Running a small team with different projects active in a single sprint makes us reflect more on what we would like to achieve with our clients. Over the past 6 months we observed that some key roles and practices of Scrum were not always clearly defined from the beginning in each project. Sometimes the definition of done, or in other words when a task can be considered completed, was not properly defined or even extremely difficult to define.

To empower the transparency principle of Scrum here are our 8 most underevaluated practices.

1. Appoint a company wide scrum master

This sounds obvious as your company might be already committed to applying Scrum, but the Scrum Master is the key person that must ensure your company follows the Scrum framework in its essence.

Beside ensuring that proper Scrum events (e.g. planning, retrospective) takes places, the Scrum Master should help every team member to improve self-management and focus with respect to the Scrum theory and practices, e.g. being open, respectful, focused or when apply more/less courage.

Having a single known Scrum Master within the company helps ensuring that each Team member knows who's gonna manage the Scrum events (i.e. meetings) and help the team grow.

The Scrum Master serves the Developers and the Product Owner, but also removes barries between stakeholders and the Team.

The number of Scrum Masters in a company depends on the size of the team and quantity of products. We found that having only one helps in the initial adoption of Scrum and keeps the process light. In case of large projects it is helpful to have a dedicated Scrum Master in the initial phase.

What our Scrum Master is doing:

  1. Refine goals and issues with the Product Owner in a timely manner. Changes in a product can happen daily, so from time to time it is necessary to ensure that all the issues are aligned with the latest goals
  2. Handover to a team member the role to govern a sprint planning. After conducting two or three planning ask a team member to conduct the meeting on your behalf, this will help each member develop skills related to being transparent and committed
  3. Help writing the goal of the sprint before selecting the issues. To ensure transparency within the team ask the developers to define the goals of each project/product the sprint and let the Product Owner validate it.

Who Should be Doing What in a Sprint?1 is a great reminder at the specific tasks of the Product Owner and the Scrum Master.

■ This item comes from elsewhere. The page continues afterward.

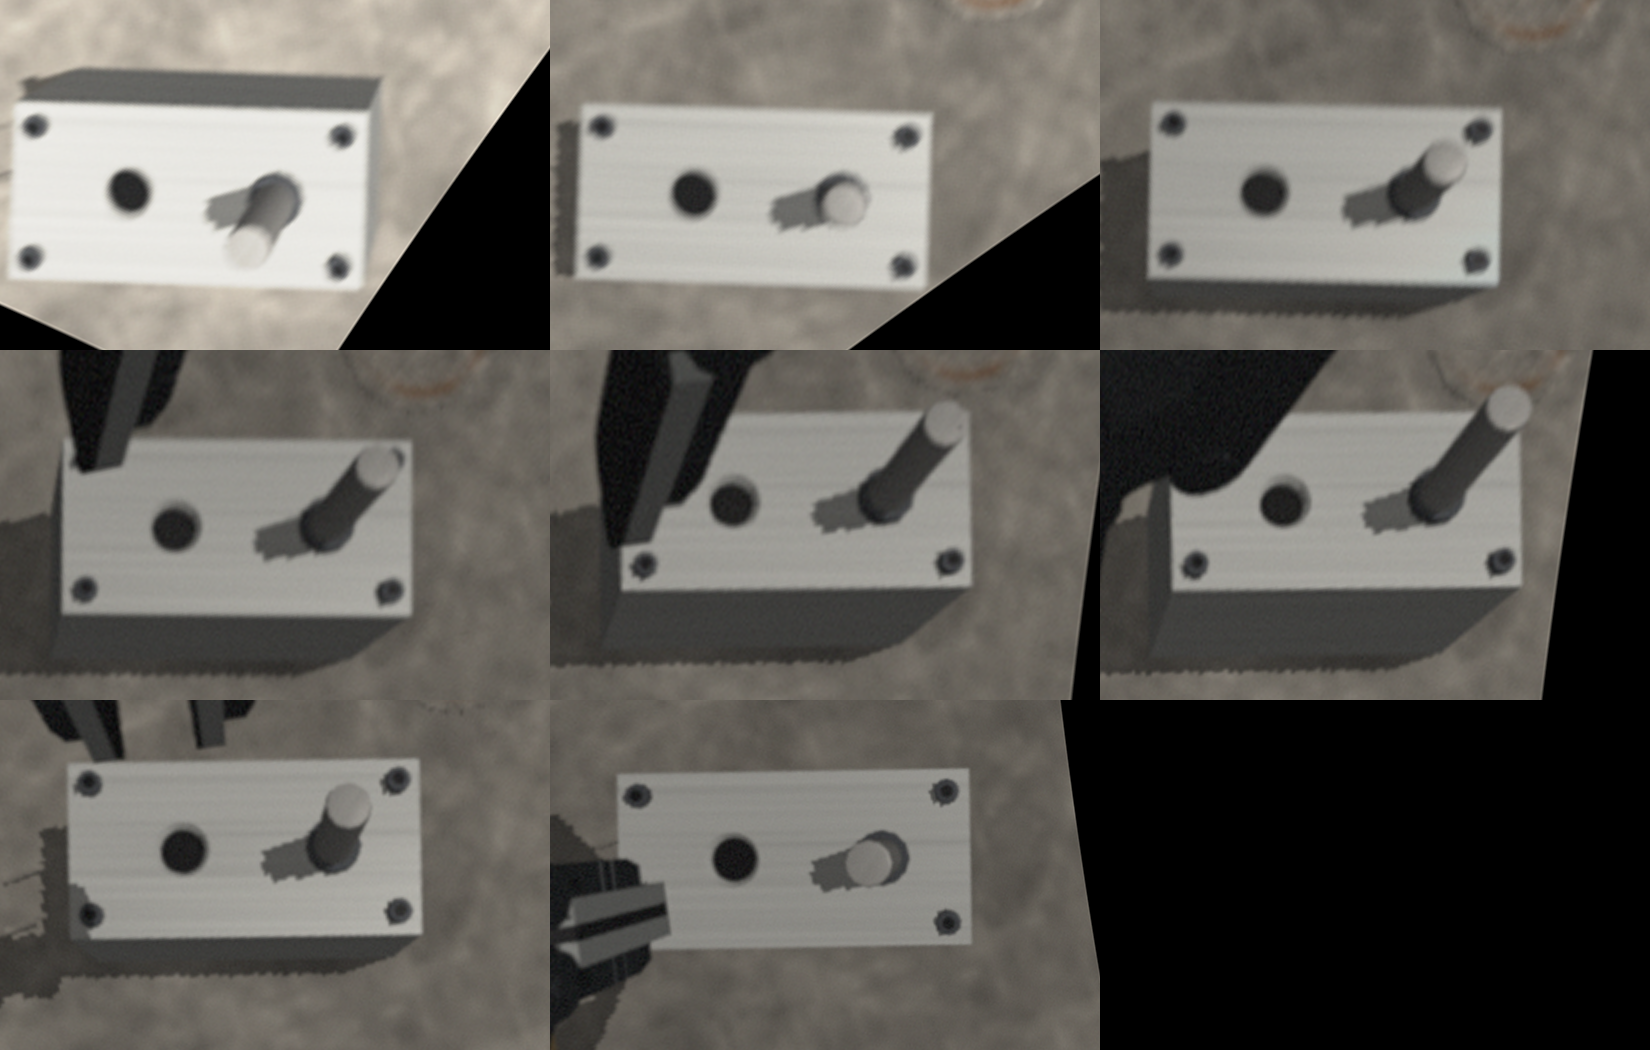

2. Appoint a Product Owner

Independently from the product being internal to the company or a work for a client you must have a Product Owner2 as:

  • Defines and communicate the Product Goal;
  • Create the Product Backlog;
  • Order the Product Backlog;
  • Ensure that the Product Backlog is transparent, visible and understood.

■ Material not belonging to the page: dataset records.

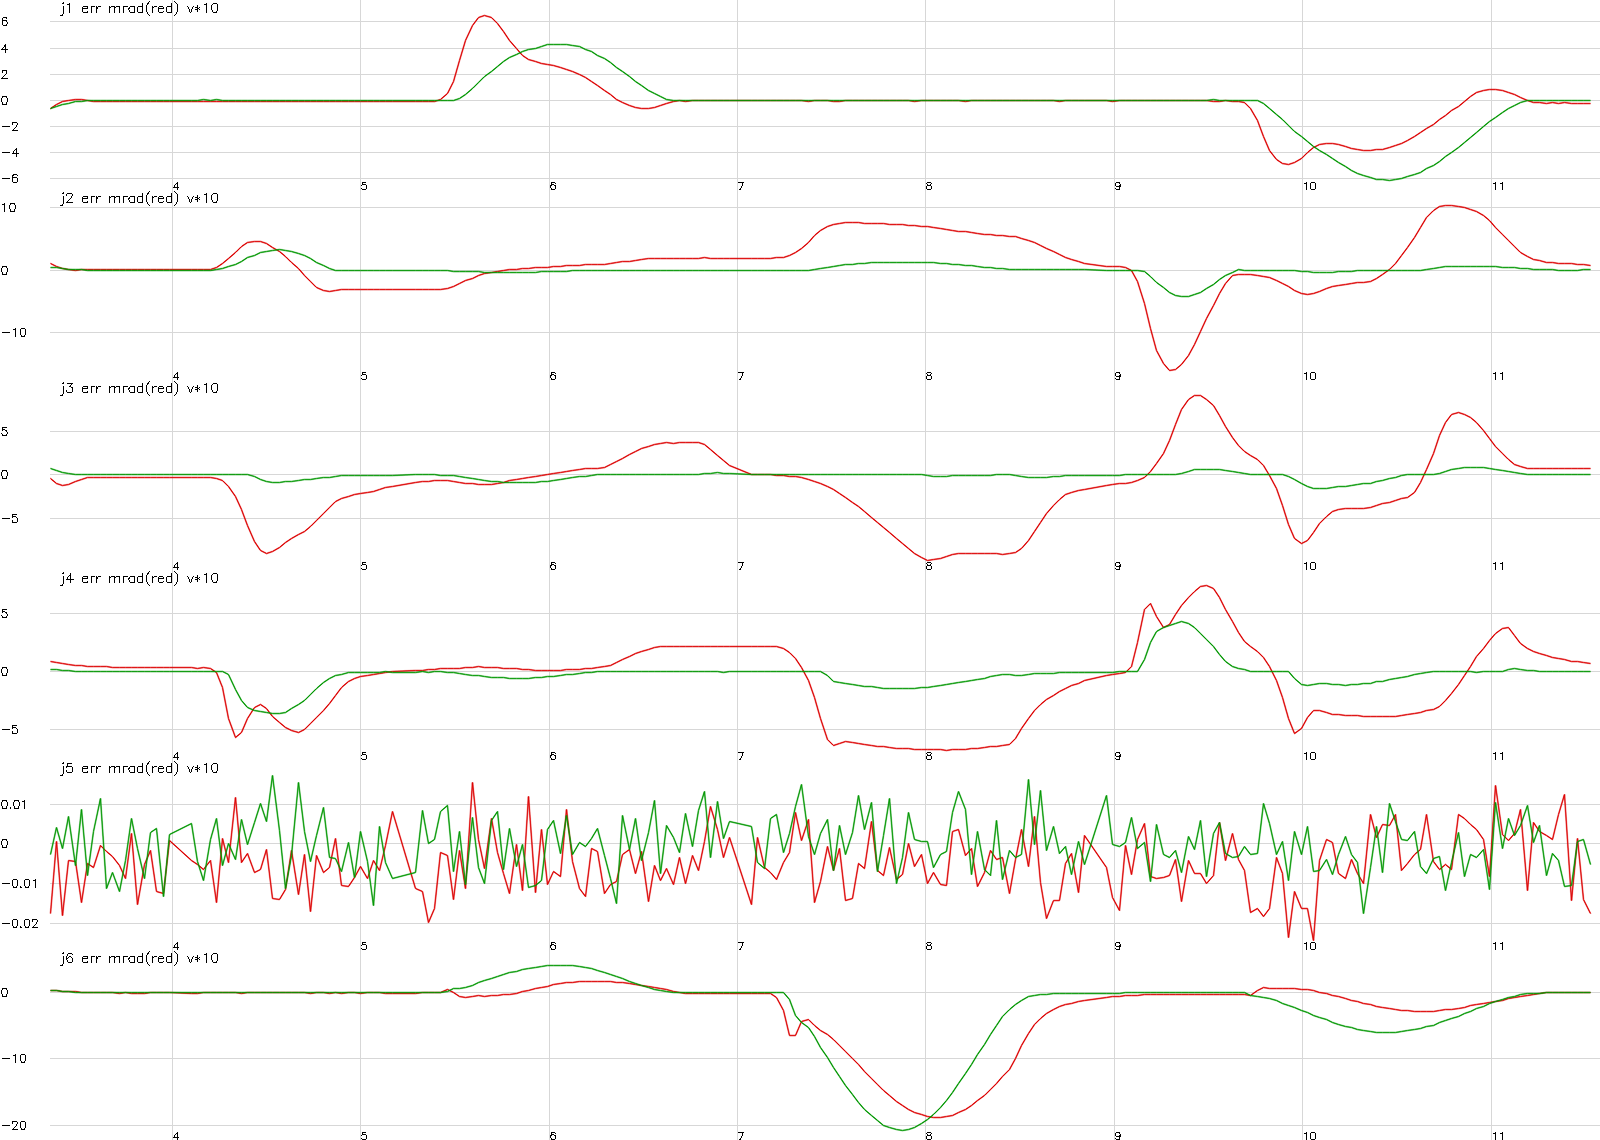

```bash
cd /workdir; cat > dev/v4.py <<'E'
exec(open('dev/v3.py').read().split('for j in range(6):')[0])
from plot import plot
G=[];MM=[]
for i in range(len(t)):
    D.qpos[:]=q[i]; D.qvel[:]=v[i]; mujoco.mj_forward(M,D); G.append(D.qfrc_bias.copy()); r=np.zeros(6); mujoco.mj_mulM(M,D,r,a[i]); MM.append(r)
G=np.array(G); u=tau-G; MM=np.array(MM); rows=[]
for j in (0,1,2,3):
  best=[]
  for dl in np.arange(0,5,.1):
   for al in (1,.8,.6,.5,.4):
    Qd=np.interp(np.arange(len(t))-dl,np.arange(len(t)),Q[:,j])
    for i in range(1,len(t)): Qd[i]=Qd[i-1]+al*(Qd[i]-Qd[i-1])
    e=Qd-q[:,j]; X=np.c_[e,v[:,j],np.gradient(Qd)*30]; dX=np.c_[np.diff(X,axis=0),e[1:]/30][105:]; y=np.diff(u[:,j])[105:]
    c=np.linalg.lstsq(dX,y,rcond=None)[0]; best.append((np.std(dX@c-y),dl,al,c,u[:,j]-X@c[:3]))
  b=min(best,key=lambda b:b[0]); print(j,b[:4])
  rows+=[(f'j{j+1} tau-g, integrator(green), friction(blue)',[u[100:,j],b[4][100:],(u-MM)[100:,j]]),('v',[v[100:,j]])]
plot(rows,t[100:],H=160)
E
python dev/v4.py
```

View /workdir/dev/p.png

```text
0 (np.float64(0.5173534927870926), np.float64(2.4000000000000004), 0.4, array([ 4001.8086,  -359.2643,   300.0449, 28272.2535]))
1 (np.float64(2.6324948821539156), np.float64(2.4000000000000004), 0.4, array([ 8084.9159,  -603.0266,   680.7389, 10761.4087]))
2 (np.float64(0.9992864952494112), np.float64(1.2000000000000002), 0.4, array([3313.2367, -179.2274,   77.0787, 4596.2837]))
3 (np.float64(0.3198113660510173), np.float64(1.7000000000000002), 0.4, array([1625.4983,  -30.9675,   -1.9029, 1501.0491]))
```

The term product is on purpose general as the context of the company defines what a product is. It could be a software, a website, a part of a website or a consultancy for a client.

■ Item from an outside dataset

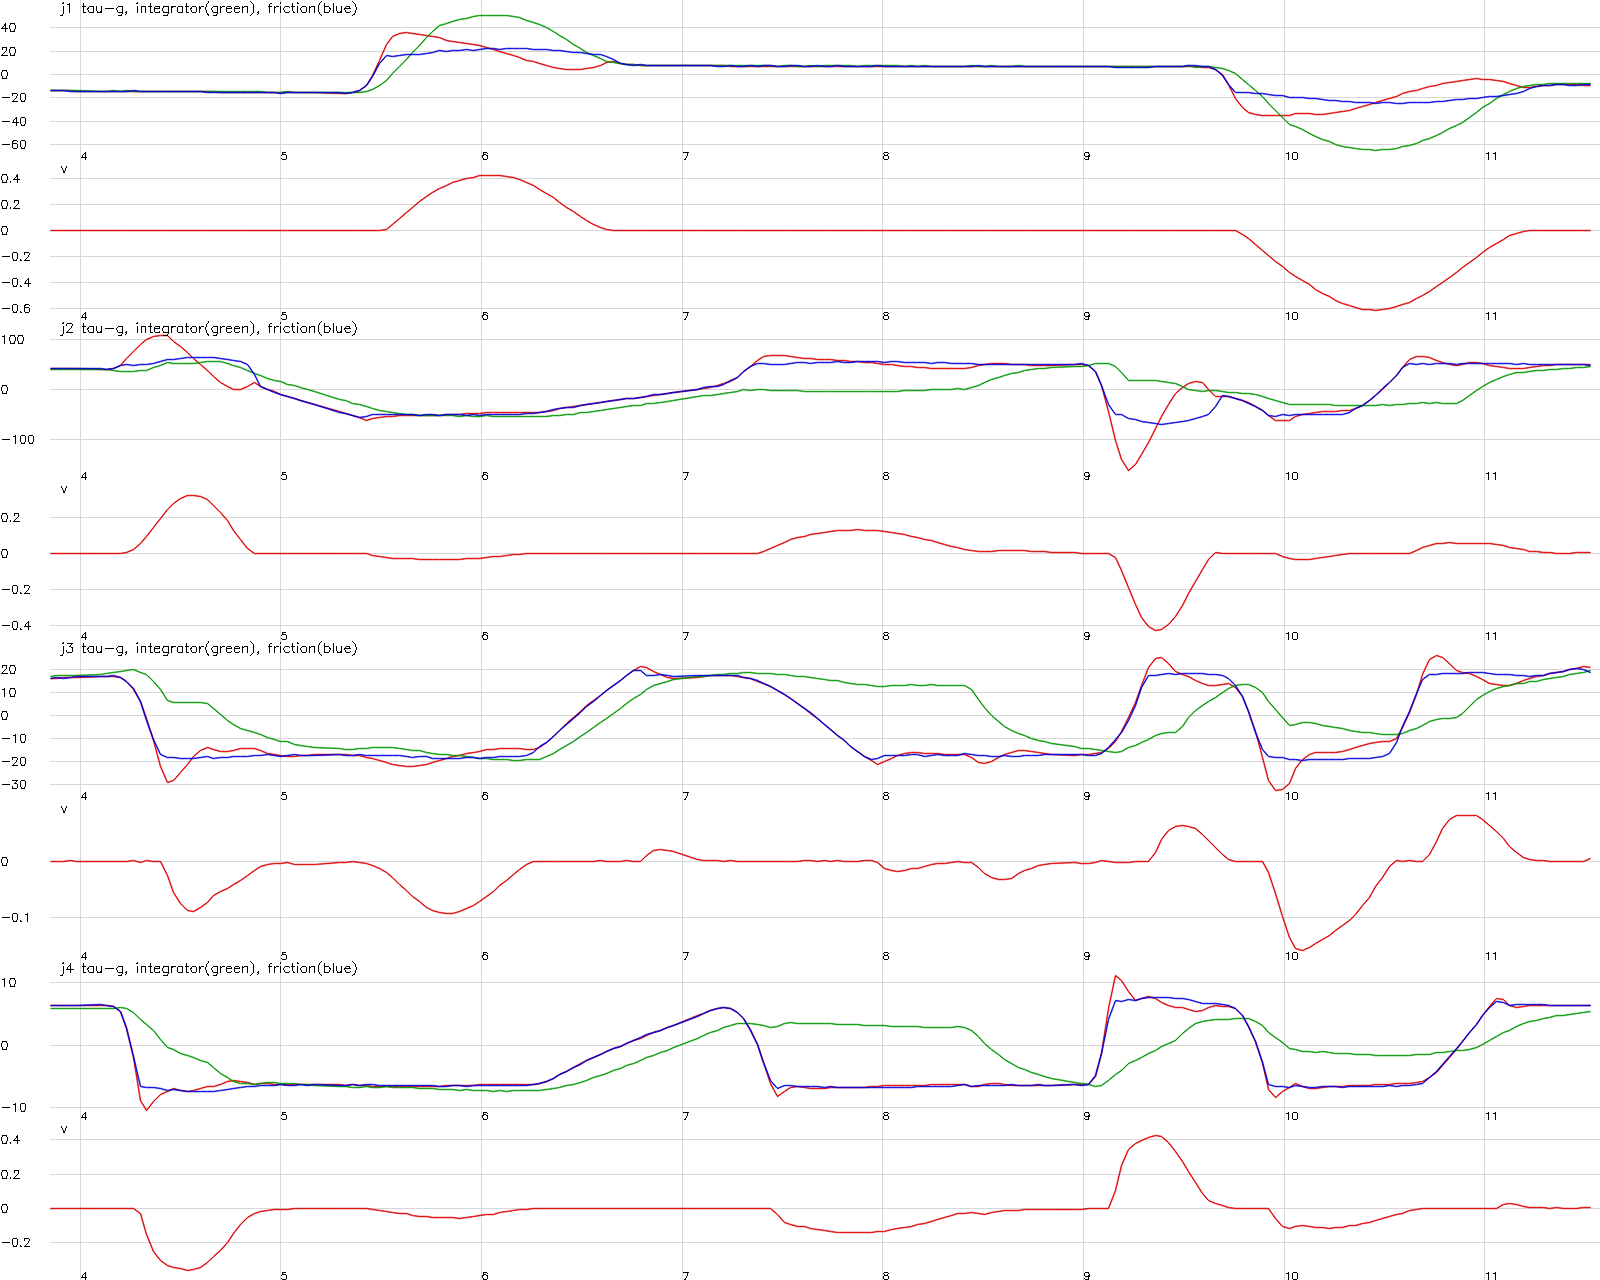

We are often asked if the Product Owner should be an employee of the company or, in case of client work, a client employee. The answer is: it depends on the commitment of the client. The Product Owner must be very committed and active during the process and our experience suggests that is not always the case. A member of own company might be in a better position to ensure continuity and transparency of the project.

If the client is deeply involved then a good approach could be ask the client to appoint a person as the Product Owner. If so within the company can be a delegated Product Owner for ensuring cohesion.

If no prior Scrum experience, clients may underestimate the effort and based on this observation we suggest to consider clients as stakeholders and inform them weekly via small review meetings. This ensures that the client and the team stays on the same track.

3. Do not underestimate the definition of done

An activity can be done or not done unless you observe it.

Scrum is based on measurable increments toward the product goal. What are those measurable increments accounts for the definition of done, which practically means when an activity can be considered finished and outcomes presentable to stakeholders (during or before the sprint review).

Defining what done means is mainly a Product Owner problem since they have the best visibility of the goals, but in practice it is a collective endevour of the Team to ensure that all activities/tasks completion is understandable and understood.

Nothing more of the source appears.